Tradiciones peruanas de Ricardo Palma.

LOS ARGUMENTOS DEL CORREGIDOR

I

Parece que una mañana se levantó Carlos III con humor de suegra, y francamente que razón había harta para avinagrar el ánimo del monarca. Su majestad había soñado que las arcas reales corrían el peligro de verse como Dios quiere a las almas, es decir, limpias, porque sus súbditos de las Américas andaban un si es no es remolones para proveerlas.

—¡Carrampempe! Pues a mí no ha de pasarme lo que a don Enrique el Doliente que, no embargante ser rey y de los tiesos, llegó día en que no tuvo cosa sólida que meter bajo las narices, y empeñó el gabán para que el cocinero pudiera condimentarle una sopa de ajos y un trozo de jabalí ahumado. Que me llamen a don José Antonio.

Y don José Antonio de Areche, del Consejo de Indias y caballero de la distinguida orden de Carlos III, no tardó en presentarse ante su rey, y disertar con él largo y tendido sobre los atrenzos del real tesoro. Y por consecuencia de la plática entre señor y vasallo, nos cayó como llovido por estos reinos del Perú, en 1777 y con el título de Visitador general, un culebrón de los finos.

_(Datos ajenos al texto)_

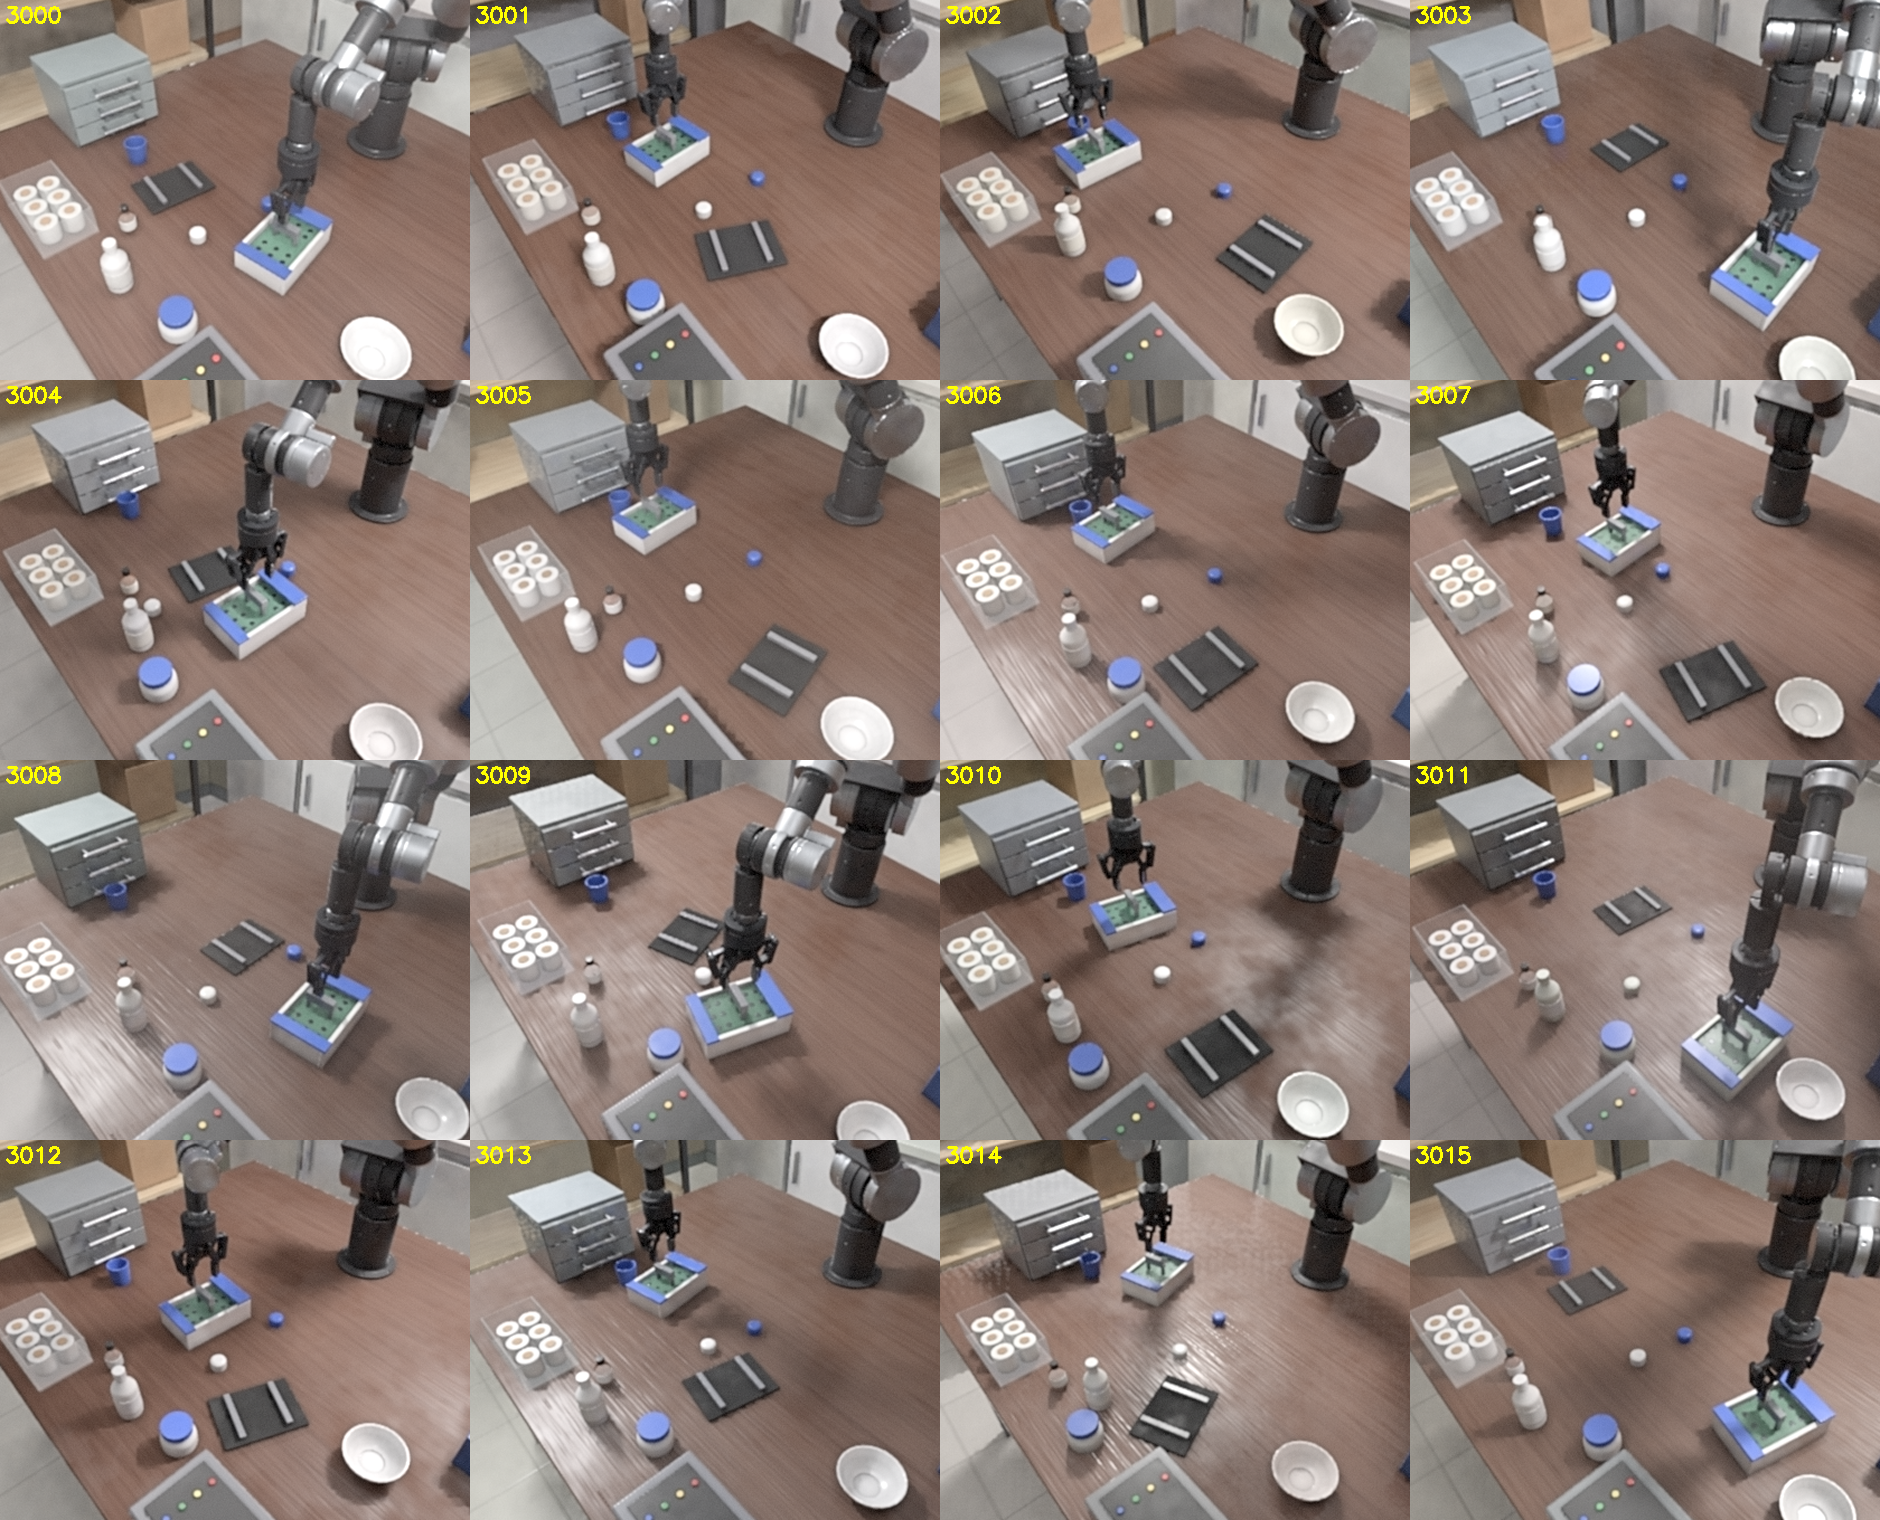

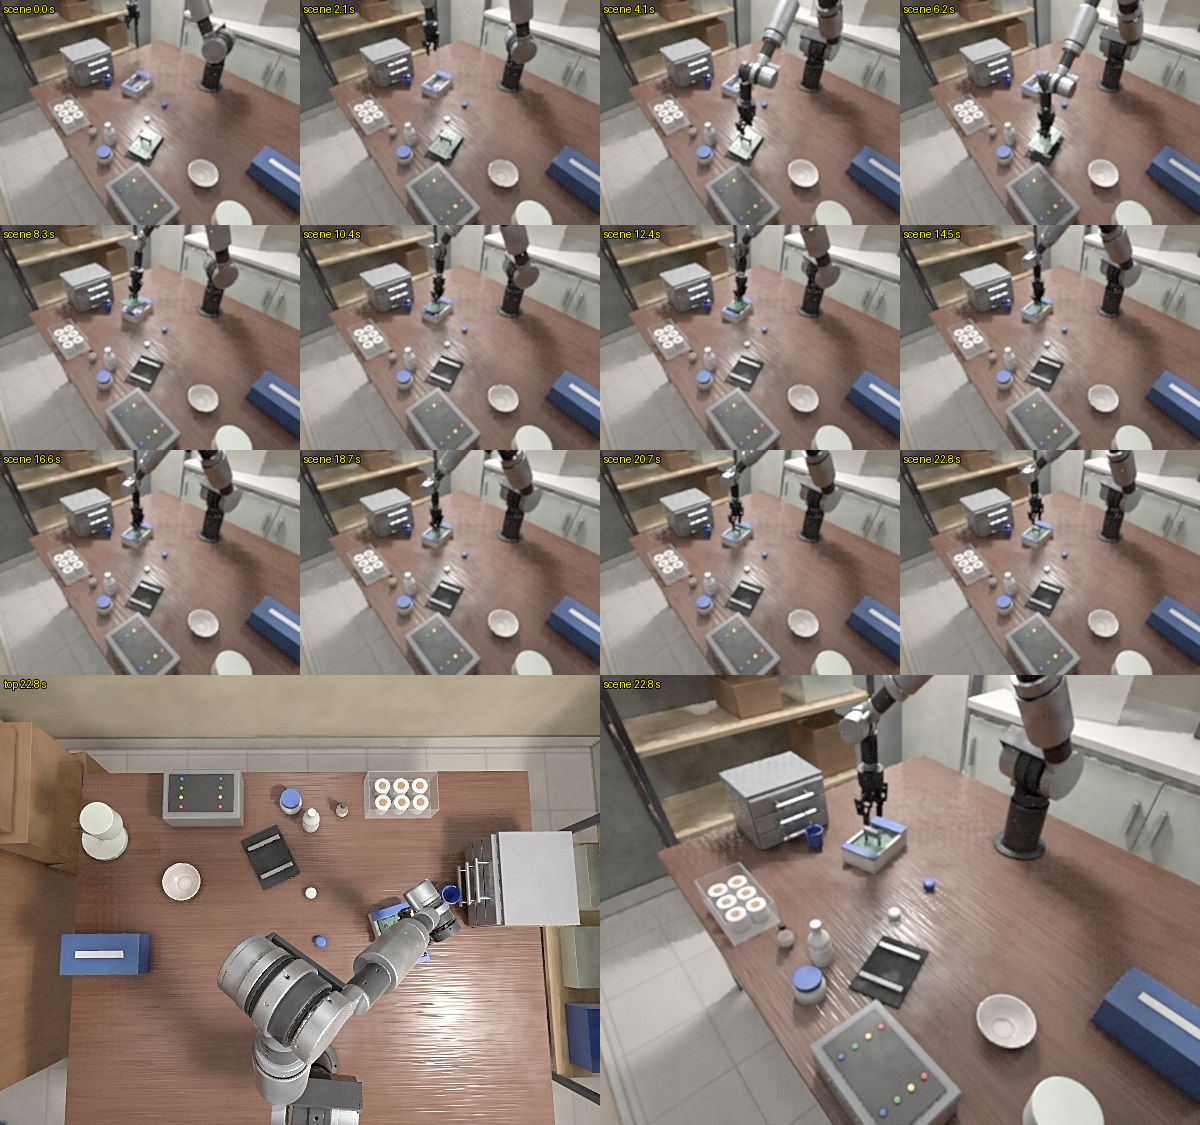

El Visitador, a poco de llegado a Lima, se convenció de que la tierra era muy rica y la comisión sabrosa y de papilla. Item, adivinó, sin ser brujo, que los peruleros éramos mansitos de genio y, por ende, susceptibles de soportar cuanta albarda pluguiera a su señoria echarnos a cuestas. Y pensado y hecho, y sin andarse con algórgoras ni brujoleos, se nos vino al bulto y decretó impuestos, y estancos, y tarifas y qué sé yo cuántas gurruminas. ¡Dios me perdone!, pero cuentan que, anticipándose a un municipio de estos maravillosos tiempos, estuvo en un tumbo de dado que estableciera contribución canina, sin exceptuar de ella al perro de San Roque, ni al de Santo Domingo, ni al de San Lázaro, ni al de Santa Margarita que, según colijo, fueron santos aficionados a chuchos.

Pero tanto estiró la cuerda que, a la postre, vino el estallido, y reventó y se armó la tremenda. El Visitador era testarudo, no cejó un ápice y siguió ajustándonos las clavijas como a guitarra ajena. Y hubo una tal de zambomba y degollina, horca, y jicarazo, que… ¡vamos! debemos tomar por especial cariño y bendición de Dios no haber comido pan en aquel desbarajustado siglo. Por fin de fines, los pícaros impuestos subsistieron y, entre gruñido y refunfuños, hubo de pagarlos todo aquel que, teniendo ley a su pescuezo, no ambicionara ponerlo en relaciones íntimas con el verdugo.

A la vez que así nos sacaba roñosos maravedises para su majestad, echóse su señoría a pesquisar a todos los empleados que tenían manejo de fondos públicos; y tal revoltijo y gatuperio hallaría en el examen de algunas cuentas, que plantó en chirona a encopetados personajes responsables de éstas. Es fama que, oyendo los descargos que le daba un empleado, dijo aburrido el señor de Areche:

—¿Sabe usted, señor alcabelero, que no entiendo sus cuentas?

—No es extraño, señor Visitador. Yo tampoco las entiendo, y eso que las cuentas son mías.

¡Vaya si las malditas andarían enredadas!